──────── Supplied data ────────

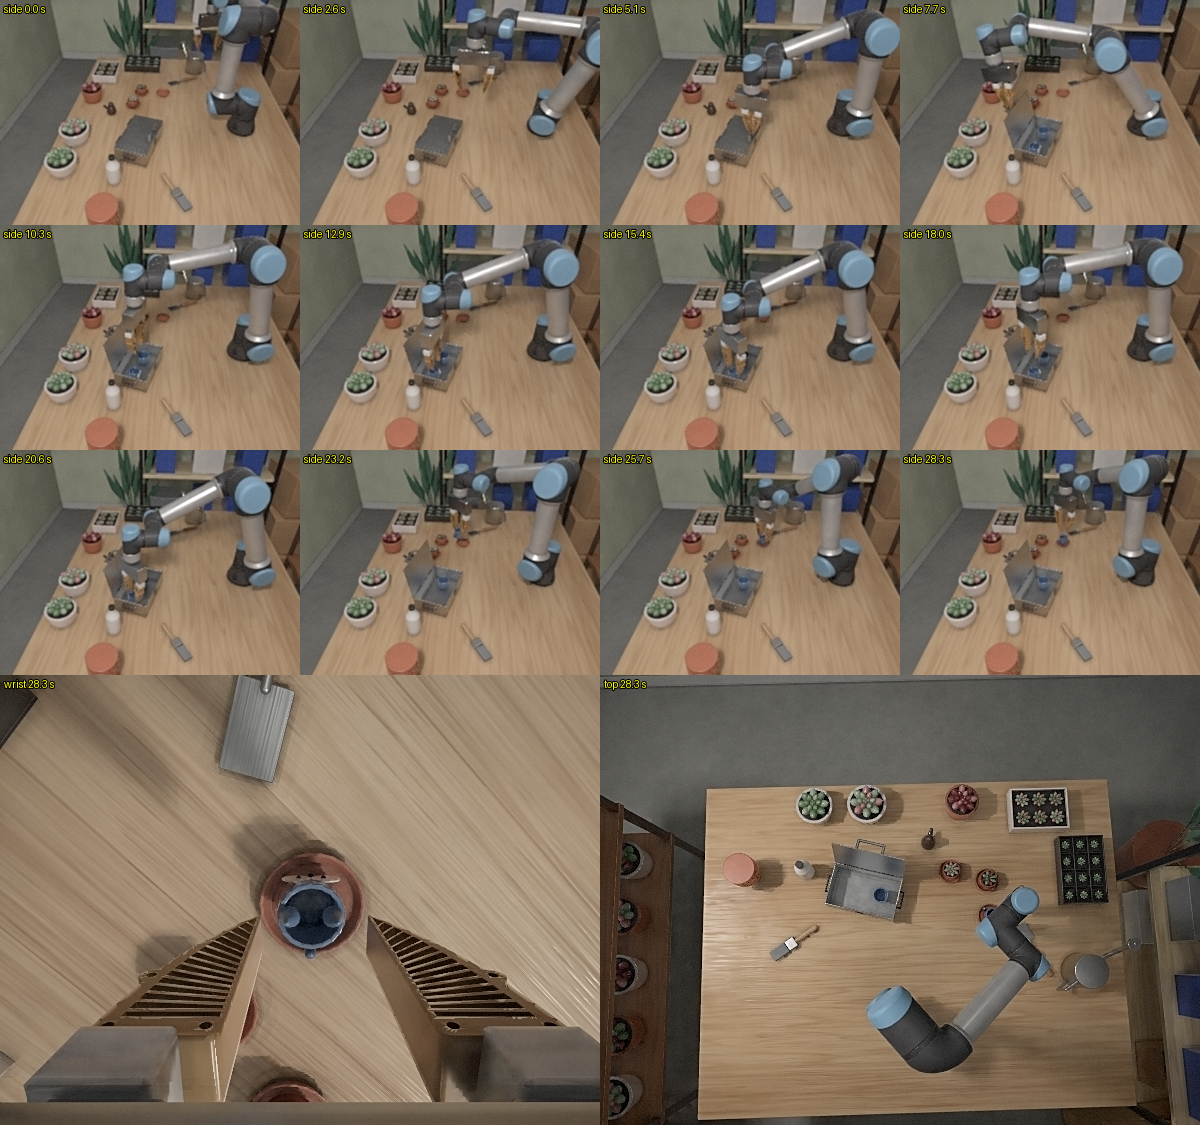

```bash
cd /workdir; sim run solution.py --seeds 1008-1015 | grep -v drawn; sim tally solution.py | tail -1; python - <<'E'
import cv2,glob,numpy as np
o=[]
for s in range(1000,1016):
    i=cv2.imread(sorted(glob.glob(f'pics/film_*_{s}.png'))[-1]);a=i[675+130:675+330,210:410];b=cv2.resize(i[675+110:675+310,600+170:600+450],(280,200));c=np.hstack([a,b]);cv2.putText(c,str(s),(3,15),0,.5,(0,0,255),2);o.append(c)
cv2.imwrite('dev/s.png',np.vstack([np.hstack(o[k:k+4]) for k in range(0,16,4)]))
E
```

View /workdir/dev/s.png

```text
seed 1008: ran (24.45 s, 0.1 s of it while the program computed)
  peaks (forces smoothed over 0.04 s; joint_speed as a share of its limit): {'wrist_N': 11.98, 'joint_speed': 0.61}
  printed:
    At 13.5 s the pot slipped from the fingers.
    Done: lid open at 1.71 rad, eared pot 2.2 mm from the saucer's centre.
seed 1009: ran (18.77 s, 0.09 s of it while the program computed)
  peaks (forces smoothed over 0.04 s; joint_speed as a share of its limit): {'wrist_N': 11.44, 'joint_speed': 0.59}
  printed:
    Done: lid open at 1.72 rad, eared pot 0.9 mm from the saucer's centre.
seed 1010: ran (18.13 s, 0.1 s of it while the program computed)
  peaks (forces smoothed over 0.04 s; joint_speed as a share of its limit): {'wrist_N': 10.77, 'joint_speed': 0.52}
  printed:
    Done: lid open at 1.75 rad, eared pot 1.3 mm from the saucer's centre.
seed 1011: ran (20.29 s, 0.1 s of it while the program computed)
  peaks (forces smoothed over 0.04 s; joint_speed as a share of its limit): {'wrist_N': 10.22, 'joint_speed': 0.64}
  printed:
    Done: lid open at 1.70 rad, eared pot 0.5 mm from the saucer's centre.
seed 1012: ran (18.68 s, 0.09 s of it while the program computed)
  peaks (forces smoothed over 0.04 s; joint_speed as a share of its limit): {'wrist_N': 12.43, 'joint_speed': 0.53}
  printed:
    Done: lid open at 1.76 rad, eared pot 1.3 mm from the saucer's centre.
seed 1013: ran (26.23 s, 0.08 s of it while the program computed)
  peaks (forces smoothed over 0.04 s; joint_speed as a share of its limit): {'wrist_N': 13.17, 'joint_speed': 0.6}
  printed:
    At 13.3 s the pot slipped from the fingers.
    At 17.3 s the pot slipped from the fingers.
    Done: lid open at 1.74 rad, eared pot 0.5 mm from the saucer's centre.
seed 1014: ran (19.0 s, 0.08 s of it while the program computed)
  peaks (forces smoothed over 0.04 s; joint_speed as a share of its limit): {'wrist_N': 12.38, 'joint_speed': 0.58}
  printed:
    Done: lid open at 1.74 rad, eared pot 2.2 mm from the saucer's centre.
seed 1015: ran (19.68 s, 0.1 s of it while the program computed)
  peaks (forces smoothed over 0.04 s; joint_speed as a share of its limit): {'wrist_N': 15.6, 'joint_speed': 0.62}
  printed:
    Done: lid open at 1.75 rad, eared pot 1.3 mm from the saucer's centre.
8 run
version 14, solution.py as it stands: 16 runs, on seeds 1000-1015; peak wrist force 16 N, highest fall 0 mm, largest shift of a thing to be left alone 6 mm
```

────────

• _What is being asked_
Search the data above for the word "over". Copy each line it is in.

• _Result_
  peaks (forces smoothed over 0.04 s; joint_speed as a share of its limit): {'wrist_N': 11.98, 'joint_speed': 0.61}
  peaks (forces smoothed over 0.04 s; joint_speed as a share of its limit): {'wrist_N': 11.44, 'joint_speed': 0.59}
  peaks (forces smoothed over 0.04 s; joint_speed as a share of its limit): {'wrist_N': 10.77, 'joint_speed': 0.52}
  peaks (forces smoothed over 0.04 s; joint_speed as a share of its limit): {'wrist_N': 10.22, 'joint_speed': 0.64}
  peaks (forces smoothed over 0.04 s; joint_speed as a share of its limit): {'wrist_N': 12.43, 'joint_speed': 0.53}
  peaks (forces smoothed over 0.04 s; joint_speed as a share of its limit): {'wrist_N': 13.17, 'joint_speed': 0.6}
  peaks (forces smoothed over 0.04 s; joint_speed as a share of its limit): {'wrist_N': 12.38, 'joint_speed': 0.58}
  peaks (forces smoothed over 0.04 s; joint_speed as a share of its limit): {'wrist_N': 15.6, 'joint_speed': 0.62}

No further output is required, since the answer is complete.